I had eighteen bottles of whiskey in my cellar and was told by my
wife to empty the contents of each and every bottle down the sink, or
else... I said I would and proceeded with the unpleasant task. I
withdrew the cork from the first bottle and poured the contents down the
sink with the exception of one glass, which I drank. I then withdrew the
cork from the second bottle and did likewise with it, with the exception
of one glass, which I drank. I then withdrew the cork from the third
bottle and poured the whiskey down the sink which I drank. I pulled the
cork from the fourth bottle down the sink and poured the bottle down the
glass, which I drank. I pulled the bottle from the cork of the next and
drank one sink out of it, and threw the rest down the glass.

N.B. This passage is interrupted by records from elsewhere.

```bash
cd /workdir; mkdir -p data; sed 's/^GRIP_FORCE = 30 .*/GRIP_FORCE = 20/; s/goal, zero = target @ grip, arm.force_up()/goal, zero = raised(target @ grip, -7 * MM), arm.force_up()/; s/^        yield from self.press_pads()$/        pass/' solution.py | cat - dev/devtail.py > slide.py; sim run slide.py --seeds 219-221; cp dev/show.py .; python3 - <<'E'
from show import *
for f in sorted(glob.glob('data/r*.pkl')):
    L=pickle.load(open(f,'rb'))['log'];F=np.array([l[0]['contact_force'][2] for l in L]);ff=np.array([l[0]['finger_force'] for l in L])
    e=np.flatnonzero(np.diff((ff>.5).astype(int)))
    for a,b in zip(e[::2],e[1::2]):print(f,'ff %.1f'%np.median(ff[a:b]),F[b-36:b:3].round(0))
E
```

I pulled the
sink out of the next glass and poured the cork down the bottle. Then I
corked the sink with the glass, bottled the drink and drank the pour.
When I had everything emptied, I steadied the house with one hand, counted
the glasses, corks, bottles, and sinks with the other, which were
twenty-nine, and as the houses came by I counted them again, and finally I
had all the houses in one bottle, which I drank. I'm not under the
affluence of incohol as some thinkle peep I am. I'm not half as thunk as
you might drink. I fool so feelish I don't know who is me, and the
drunker I stand here, the longer I get.